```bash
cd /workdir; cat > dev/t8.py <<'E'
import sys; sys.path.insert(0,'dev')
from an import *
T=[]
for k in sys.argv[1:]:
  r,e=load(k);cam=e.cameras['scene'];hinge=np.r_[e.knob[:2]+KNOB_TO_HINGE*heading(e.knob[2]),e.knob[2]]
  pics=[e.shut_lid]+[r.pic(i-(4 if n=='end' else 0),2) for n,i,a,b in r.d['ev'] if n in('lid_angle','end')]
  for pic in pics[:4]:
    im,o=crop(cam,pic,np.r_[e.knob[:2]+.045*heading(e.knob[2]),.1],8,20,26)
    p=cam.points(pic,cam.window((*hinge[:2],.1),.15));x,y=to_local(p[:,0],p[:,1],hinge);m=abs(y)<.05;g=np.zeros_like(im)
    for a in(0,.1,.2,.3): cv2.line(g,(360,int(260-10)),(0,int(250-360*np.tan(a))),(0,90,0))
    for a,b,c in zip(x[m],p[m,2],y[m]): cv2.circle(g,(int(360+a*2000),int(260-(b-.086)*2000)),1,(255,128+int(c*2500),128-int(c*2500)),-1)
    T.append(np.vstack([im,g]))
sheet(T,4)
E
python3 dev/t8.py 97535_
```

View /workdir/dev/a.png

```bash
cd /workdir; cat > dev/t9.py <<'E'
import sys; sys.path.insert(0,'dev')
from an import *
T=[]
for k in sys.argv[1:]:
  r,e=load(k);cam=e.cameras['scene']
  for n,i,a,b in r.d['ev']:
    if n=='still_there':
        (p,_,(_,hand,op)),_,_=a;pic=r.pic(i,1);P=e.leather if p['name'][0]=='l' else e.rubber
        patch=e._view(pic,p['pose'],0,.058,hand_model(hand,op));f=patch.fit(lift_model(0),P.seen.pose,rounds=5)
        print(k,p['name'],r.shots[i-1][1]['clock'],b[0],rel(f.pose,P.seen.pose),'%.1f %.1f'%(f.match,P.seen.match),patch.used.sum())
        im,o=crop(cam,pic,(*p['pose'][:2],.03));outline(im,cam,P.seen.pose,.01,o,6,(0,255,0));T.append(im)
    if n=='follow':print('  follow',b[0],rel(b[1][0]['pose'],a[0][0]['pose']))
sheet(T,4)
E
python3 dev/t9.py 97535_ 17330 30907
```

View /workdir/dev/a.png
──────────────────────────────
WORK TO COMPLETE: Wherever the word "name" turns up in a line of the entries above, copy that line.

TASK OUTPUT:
        (p,_,(_,hand,op)),_,_=a;pic=r.pic(i,1);P=e.leather if p['name'][0]=='l' else e.rubber
        print(k,p['name'],r.shots[i-1][1]['clock'],b[0],rel(f.pose,P.seen.pose),'%.1f %.1f'%(f.match,P.seen.match),patch.used.sum())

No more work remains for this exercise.